"Compartment No. 6" unfolds like a poem, or maybe a fable: a mysterious journey by rail across Russia from Moscow to Mongolia over a snow-swept 1980s landscape, not long before the Soviet implosion. But this is not "Doctor Zhivago."

Ostensibly, spring is coming, yet a lingering winter of blizzards and slush persists, reflecting a grim state: "An unknown Russia frozen in ice opens up ahead, the train speeds onward, shining stars etched against a tired sky, the train plunging into nature."

Nature, brooding like an ailing matriarch, is a significant force in this short novel, although I would say the primary character is a woman known simply as "the girl." Everything is filtered through her reflections, and she utters no dialogue until nearly the end of the book.

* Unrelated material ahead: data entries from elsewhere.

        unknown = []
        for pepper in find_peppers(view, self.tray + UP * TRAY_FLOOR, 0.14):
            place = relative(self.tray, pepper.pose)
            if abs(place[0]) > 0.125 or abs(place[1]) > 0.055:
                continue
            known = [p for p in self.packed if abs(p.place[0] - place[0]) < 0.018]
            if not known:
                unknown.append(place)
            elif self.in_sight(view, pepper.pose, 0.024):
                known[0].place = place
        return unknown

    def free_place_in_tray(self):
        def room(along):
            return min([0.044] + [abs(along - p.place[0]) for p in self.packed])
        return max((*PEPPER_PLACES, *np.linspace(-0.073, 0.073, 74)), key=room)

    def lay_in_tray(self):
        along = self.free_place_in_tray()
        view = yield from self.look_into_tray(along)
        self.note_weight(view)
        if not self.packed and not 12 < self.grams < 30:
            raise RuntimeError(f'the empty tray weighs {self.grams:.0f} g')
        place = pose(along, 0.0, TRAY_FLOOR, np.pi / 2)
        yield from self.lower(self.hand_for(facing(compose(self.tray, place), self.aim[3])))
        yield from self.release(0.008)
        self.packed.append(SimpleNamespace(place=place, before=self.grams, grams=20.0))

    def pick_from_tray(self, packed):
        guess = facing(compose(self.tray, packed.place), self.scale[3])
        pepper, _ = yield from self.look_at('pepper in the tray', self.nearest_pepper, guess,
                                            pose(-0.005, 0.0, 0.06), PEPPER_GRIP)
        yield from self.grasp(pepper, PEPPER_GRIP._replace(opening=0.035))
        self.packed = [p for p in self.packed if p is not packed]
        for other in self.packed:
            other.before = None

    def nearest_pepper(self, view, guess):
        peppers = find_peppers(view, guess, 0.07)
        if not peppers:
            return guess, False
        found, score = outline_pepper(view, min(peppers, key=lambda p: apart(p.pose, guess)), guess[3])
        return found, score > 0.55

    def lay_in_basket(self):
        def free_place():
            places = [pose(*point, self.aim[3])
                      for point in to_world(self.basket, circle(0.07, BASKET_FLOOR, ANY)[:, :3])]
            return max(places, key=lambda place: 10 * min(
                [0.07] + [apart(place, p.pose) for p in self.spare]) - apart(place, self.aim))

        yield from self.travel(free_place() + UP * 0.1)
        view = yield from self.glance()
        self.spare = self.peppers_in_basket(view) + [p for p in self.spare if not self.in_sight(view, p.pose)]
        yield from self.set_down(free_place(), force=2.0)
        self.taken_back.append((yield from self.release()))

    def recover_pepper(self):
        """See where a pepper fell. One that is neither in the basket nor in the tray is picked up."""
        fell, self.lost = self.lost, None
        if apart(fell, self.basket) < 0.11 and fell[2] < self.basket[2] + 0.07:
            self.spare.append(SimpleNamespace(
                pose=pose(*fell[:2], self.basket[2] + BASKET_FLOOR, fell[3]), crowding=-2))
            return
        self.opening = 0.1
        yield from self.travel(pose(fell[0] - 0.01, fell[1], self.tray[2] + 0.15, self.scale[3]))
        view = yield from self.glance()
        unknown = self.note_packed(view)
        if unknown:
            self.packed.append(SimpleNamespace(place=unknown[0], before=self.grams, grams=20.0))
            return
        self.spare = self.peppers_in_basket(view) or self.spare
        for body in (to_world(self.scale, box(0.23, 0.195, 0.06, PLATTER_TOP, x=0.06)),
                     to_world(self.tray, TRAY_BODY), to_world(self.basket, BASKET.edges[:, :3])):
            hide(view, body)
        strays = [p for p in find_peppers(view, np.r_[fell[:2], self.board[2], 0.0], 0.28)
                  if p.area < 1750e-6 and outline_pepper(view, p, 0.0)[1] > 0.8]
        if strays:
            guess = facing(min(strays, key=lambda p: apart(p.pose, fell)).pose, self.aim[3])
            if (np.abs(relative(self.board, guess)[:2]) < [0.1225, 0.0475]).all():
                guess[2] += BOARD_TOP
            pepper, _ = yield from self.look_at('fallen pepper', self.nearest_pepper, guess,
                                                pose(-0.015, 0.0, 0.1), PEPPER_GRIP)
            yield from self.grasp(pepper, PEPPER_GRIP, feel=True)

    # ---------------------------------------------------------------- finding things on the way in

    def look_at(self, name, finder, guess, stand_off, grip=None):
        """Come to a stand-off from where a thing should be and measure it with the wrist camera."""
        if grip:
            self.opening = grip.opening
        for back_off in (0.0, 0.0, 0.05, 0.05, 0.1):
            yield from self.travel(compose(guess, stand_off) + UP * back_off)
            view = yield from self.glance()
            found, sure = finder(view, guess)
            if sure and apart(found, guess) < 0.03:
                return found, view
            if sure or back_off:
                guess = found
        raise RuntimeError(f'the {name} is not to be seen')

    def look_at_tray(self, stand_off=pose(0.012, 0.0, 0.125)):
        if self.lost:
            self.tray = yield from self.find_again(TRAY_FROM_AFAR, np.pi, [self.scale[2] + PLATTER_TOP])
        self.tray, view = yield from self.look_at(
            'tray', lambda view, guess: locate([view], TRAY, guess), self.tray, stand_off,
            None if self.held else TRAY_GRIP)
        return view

This causes other characters to talk to her, proclaiming their life stories and misfortunes.

Most notable is the other main character ensconced in train compartment No. 6, known from the girl's point of view as "the man." Readers may chafe at the inequity of this — "the girl" is a graduate student in archaeology originally from Finland — but there are reasons Liksom has characterized the odd pair this way.

The man talks to the girl, or more accurately talks at the girl, brandishing his name (Vadim Nikolayevich Ivanov) and tales of his life as an unwanted child, abusive lover, soldier and aging laborer. He is by turns vulgar, menacing, vulnerable and kind, fueled by at least two bottles of vodka a day. He is also a survivor.

With dark humor, the book depicts a fantastical vision of a populace somehow muddling through a world where every engine repeatedly breaks down, including that of the train. In a tunnel. Everything is stinking, drunk, excrement-stained, ruptured or collapsed. A prodigious quantity of dead or maimed animals can be seen from the train's nearly opaque, dirty windows. When the girl witnesses a three-legged dog trailing a trickle of blood outside one station, I saw the pattern and found myself laughing. The book had gotten to me.

More seriously, the open wound of the Soviet war with Afghanistan looms in the background. As the girl ponders the taiga (a landscape of sweeping natural beauty) and the human ruin and suffering encroaching on it, we gradually learn she is turning over events in her life to come to a decision.

How might a journey through such a grotesquely broken world affect one's choices?

This book won a Finlandia Prize, and I suspect the nuanced silence of the girl's perspective had something to do with this, as well as the palpable landscape she travels through — she finds petroglyphs in the dark with her fingertips. The novel concludes more rapidly than I would have liked, but a lingering sense of the landscape and enduring survival remains.

Lynette Reini-Grandell studies Finnish folk culture and is the author of "Approaching the Gate." She lives in Minneapolis.

Compartment No. 6
By: Rosa Liksom, translated from the Finnish by Lola Rogers.
Publisher: Graywolf Press, 181 pages, $16.